For 15 months, I was displaced from my home in northern Gaza. For 15 long months that felt like 15 years, I felt like a stranger in my own homeland. I lived in an intolerable sense of loss, with memories of a past that I could see but couldn’t return to because I had no idea when the exile would end.
When the ceasefire was announced, I did not believe at first that it was actually happening. Before the Israeli army let us return north, we had to wait a week. Hunderte of thousands of Palestinians finally made the journey back to their homes on January 27. Sadly, I was not among them.
My leg was broken in a collision last year, and it is still unrecoverable. I was unable to make the 10-kilometer trek through al-Rashid Street’s asphalt, which the Israeli army had dug out. Additionally, my family was unable to afford the exorbitant cost of renting a car to take us through Salah al-Din Street. So we made the decision to wait, my family and I.
I spent the day examining photos and videos of Palestinians returning from al-Rashid Street. Children, women and men were walking with smiles on their faces, chanting “Allahu Akbar”! and “we are back”!. Family members – having not seen each other for months, sometimes a year – were reuniting, hugging each other and crying. The scene had more beauty than I had anticipated.
In light of those images, I couldn’t help but think about my grandfather and the tens of thousands of other Palestinians who had arrived in Gaza in 1948 and waited for their return home, just like we did.
Yahia, the grandfather of my grandfather, was a farmer’s family in Yaffa. When Zionist forces drove them out of their hometown, he was just a child. They simply took the house keys and fled with no time to pack up and leave.

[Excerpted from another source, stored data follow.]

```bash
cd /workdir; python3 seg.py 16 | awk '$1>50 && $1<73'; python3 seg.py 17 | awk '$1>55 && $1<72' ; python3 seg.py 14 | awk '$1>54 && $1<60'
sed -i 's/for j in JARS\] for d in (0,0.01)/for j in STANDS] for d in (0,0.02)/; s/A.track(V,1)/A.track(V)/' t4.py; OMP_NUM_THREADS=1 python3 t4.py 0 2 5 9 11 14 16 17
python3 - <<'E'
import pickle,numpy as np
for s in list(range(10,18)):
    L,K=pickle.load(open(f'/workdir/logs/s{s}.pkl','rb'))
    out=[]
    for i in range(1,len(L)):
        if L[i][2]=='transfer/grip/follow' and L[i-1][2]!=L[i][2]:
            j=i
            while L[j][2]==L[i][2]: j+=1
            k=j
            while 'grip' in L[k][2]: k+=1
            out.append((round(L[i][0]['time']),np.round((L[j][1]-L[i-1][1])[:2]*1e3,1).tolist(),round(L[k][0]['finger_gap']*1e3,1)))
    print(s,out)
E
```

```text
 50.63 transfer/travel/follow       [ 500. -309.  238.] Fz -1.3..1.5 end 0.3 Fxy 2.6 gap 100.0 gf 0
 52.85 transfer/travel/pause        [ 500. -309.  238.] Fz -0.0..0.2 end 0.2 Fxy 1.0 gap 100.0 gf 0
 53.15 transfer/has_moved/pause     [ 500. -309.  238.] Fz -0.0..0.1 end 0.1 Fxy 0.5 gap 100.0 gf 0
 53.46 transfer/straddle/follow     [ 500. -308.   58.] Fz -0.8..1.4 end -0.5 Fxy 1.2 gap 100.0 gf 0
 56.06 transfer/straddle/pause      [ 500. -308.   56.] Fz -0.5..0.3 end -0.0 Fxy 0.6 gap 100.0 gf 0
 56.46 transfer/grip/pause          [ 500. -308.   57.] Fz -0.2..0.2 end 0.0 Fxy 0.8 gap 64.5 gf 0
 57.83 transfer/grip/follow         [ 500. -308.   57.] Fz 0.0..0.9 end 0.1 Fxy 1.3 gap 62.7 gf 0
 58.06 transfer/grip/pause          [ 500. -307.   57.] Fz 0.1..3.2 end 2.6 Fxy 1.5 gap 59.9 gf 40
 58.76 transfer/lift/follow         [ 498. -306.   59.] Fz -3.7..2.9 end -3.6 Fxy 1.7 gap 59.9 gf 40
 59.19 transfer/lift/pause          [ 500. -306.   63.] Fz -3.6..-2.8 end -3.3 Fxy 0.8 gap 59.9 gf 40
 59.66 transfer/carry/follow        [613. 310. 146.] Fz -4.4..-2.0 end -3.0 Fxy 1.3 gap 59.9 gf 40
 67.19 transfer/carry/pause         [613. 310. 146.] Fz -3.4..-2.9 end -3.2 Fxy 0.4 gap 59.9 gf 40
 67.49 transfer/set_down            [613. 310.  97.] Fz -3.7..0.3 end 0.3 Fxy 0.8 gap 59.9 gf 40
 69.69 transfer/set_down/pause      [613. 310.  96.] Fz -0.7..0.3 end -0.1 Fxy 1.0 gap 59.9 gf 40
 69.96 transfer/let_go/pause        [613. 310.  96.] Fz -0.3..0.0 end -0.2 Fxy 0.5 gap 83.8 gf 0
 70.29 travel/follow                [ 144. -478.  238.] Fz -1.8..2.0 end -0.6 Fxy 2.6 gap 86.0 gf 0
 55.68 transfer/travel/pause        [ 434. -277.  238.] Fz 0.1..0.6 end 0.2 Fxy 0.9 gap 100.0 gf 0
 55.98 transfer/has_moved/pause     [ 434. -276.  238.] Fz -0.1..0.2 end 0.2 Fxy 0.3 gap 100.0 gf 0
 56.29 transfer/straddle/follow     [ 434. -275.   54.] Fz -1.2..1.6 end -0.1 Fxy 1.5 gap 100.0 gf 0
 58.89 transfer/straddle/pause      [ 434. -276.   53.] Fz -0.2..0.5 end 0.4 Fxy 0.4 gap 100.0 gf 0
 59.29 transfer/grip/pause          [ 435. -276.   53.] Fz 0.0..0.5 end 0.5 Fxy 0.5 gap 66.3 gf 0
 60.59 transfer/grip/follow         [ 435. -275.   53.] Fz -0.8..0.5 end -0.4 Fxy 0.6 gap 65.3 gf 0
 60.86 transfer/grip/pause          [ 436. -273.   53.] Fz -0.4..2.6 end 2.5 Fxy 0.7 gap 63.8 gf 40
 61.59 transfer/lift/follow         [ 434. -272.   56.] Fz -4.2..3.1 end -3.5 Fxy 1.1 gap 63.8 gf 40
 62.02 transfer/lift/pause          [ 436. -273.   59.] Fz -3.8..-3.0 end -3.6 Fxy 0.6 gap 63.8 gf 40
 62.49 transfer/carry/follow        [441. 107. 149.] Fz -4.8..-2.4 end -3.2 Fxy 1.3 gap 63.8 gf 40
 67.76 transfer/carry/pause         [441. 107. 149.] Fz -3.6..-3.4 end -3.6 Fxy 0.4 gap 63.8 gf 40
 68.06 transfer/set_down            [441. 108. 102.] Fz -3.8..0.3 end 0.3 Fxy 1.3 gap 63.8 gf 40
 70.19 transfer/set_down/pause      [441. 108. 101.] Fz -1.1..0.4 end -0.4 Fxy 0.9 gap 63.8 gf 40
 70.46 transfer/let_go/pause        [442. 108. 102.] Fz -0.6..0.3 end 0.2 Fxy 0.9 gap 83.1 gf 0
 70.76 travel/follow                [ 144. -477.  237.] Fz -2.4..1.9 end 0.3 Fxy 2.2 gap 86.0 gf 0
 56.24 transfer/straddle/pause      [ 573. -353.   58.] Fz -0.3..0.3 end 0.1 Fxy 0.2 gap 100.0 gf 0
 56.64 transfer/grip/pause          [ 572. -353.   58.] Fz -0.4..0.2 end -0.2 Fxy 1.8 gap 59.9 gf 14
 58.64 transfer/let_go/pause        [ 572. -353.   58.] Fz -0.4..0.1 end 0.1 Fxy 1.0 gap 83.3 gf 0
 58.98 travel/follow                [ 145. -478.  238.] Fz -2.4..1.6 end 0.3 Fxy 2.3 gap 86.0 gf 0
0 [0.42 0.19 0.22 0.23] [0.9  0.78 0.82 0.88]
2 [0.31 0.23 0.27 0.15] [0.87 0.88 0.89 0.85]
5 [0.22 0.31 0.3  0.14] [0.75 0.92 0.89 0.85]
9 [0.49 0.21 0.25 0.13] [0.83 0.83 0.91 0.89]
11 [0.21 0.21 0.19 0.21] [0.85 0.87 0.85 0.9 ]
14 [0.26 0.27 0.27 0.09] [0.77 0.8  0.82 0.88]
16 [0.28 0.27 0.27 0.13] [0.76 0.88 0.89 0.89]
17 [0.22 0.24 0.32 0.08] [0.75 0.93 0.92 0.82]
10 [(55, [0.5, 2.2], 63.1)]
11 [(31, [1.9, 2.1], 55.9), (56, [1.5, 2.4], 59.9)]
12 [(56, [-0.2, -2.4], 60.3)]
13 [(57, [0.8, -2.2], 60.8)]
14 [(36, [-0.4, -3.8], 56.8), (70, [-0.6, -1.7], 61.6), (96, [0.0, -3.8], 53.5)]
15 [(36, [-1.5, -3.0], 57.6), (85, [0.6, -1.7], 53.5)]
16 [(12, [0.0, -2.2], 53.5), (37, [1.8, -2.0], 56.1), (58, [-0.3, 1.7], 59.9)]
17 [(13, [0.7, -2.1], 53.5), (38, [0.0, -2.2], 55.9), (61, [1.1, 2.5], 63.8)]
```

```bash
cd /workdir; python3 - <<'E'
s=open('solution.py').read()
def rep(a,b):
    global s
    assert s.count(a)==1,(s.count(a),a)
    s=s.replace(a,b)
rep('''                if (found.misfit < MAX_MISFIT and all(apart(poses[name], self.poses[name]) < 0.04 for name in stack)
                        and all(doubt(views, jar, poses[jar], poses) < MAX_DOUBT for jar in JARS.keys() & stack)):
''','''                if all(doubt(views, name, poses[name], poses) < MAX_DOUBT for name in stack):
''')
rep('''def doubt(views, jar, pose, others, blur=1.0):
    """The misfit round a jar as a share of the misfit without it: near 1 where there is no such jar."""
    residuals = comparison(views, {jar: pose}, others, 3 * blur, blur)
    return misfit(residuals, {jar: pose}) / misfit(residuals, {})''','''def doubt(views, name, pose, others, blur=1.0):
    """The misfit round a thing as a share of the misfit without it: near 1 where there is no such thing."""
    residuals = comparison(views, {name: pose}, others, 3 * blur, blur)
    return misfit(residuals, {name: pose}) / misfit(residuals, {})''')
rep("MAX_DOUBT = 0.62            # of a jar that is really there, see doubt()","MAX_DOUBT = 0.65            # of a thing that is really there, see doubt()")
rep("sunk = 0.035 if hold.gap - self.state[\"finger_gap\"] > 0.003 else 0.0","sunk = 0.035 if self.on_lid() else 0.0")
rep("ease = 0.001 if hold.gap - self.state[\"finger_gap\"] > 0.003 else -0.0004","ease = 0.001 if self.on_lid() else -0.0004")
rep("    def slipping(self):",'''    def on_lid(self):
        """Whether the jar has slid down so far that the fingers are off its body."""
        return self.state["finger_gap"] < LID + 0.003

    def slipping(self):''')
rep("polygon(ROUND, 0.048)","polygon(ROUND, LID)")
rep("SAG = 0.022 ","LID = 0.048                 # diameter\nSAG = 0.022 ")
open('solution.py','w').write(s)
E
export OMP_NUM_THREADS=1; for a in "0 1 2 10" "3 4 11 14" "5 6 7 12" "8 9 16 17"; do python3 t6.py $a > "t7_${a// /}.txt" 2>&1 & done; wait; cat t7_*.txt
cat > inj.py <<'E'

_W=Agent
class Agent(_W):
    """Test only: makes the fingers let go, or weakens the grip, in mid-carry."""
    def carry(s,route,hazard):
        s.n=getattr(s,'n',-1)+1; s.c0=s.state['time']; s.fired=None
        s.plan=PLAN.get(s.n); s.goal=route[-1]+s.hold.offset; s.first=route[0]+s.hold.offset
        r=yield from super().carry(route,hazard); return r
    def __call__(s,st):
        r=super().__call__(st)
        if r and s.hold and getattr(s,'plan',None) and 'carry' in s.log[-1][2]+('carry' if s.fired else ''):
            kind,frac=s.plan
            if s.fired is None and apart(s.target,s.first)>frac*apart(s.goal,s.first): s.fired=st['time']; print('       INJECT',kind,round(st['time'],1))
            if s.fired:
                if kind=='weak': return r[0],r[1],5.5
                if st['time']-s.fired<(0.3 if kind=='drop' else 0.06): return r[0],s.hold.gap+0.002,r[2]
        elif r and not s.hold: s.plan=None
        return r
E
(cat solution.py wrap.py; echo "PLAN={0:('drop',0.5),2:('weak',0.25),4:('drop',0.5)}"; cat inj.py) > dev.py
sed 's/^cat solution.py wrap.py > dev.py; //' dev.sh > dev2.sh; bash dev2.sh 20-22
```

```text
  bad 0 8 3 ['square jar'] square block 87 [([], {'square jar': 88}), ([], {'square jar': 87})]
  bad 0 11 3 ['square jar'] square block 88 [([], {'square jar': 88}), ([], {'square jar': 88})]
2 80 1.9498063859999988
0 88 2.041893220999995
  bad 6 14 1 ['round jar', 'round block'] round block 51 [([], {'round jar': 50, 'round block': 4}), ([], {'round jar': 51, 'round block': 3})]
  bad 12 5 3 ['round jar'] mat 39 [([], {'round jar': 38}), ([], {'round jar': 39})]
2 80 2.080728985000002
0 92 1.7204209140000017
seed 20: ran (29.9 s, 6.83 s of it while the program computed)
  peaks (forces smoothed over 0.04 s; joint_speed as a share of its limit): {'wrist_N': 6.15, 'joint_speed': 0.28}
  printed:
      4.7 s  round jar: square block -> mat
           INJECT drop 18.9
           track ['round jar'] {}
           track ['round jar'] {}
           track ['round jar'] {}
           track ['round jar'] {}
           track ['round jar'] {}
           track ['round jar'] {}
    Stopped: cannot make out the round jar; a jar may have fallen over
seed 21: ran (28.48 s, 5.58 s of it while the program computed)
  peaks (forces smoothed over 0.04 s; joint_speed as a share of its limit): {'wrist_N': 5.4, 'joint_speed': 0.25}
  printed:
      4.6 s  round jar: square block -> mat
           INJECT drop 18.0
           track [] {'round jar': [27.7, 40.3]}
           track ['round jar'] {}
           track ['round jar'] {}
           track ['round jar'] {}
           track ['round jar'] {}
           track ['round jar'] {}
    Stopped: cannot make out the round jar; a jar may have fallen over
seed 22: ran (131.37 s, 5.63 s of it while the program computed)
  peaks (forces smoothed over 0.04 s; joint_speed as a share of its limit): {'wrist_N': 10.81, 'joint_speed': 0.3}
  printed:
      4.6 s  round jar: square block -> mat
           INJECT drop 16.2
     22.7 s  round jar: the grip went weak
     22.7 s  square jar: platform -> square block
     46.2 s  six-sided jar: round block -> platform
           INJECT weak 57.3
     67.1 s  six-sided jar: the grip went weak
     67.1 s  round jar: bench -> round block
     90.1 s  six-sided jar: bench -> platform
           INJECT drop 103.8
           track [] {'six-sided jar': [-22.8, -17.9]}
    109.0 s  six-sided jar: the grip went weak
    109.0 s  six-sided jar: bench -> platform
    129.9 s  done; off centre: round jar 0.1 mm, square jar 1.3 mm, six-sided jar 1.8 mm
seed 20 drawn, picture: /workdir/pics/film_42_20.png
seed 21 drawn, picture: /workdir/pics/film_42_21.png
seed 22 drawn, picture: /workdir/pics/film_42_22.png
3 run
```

“They erased our streets, our homes, even our names. My grandfather grinned in disbelief, “But they could never erase our right to return,” he said in agony.
He told my mother that he was desperate for a home. She would say that “the way the waves kissed the shore and the smell of orange blossoms in the air are typical of the sea of Yaffa.” I’ve spent the majority of my life in exile, having never seen anything there. But maybe one day, I will. I’m going to walk the streets that my father used to do when he was a child.
My grandfather passed away in 2005 without ever returning home. He never learned what had happened, whether it had been destroyed or simply settled.
What if my grandfather had been permitted to walk back home as well as hundreds of thousands of Palestinians who were walking on foot back to their homes? What if the world had fought for justice and supported the Palestinians’ right to return? Would there now be black-and-white images of smiling Palestinians returning to their villages and towns on crowded, dusty roads?
The Zionist forces had ensured that Palestinians would not have anything to return to in the past, just like they do today. More than 500 Palestinian villages were completely destroyed. Palestinians who were desperate tried to flee. The Israelis would call them “infiltrators” and shoot them. Before the ceasefire, prisoners who attempted to return to the north were also shot.
My family and I finally took the car to the north on February 2.
Of course, there was joy in reuniting with our relatives, seeing cousins’ faces who had survived even after losing some of their loved ones, breathing familiar air, and entering the country where we were raised.
But the joy was laced with agony. Although our home is still standing, it has suffered damage from nearby bombings. We no longer recognise the streets of our neighbourhood. It is now a disfigured wasteland.
Everything that made this place once livable is gone. There is no water, no food. Death is still evoking the air. It resembles our home more than our graveyard.  , We still decided to stay.
The Palestinians’ return to the north is referred to as a “return,” but for us, it resembles our exile more.
The word “return” should carry with it a sense of triumph, of long-awaited justice, but we do not feel triumphant. We were unable to regain our former selves.
Many Palestinians who had returned to their destroyed and burned villages after the Nakba of 1948 would likely have experienced this fate. They too would have likely experienced the shock and desperation experienced by the sight of rubble-covered mountains.
After going through the upheaval of displacement, I can also imagine that they would have put in extra effort to rebuild their homes. Instead of ending in exile, the history would have been rewritten with tales of resilience.
With his keys in his hands, my grandfather would have returned home. My mother would have seen the Yaffa sea that she had long desired. And I wouldn’t have endured generational trauma from exile.
Most importantly, a return to that time would have likely prevented the never-ending cycles of Palestinian eviction, sabotage, and home destruction. The Nakba would have ended.
But it didn’t. Our ancestors were denied access to justice, and today we experience this. Without any guarantees that we won’t be displaced again or that what we build won’t be destroyed once more, we have been allowed to return. All we can see is total destruction starting from scratch. Our exile is not over, though.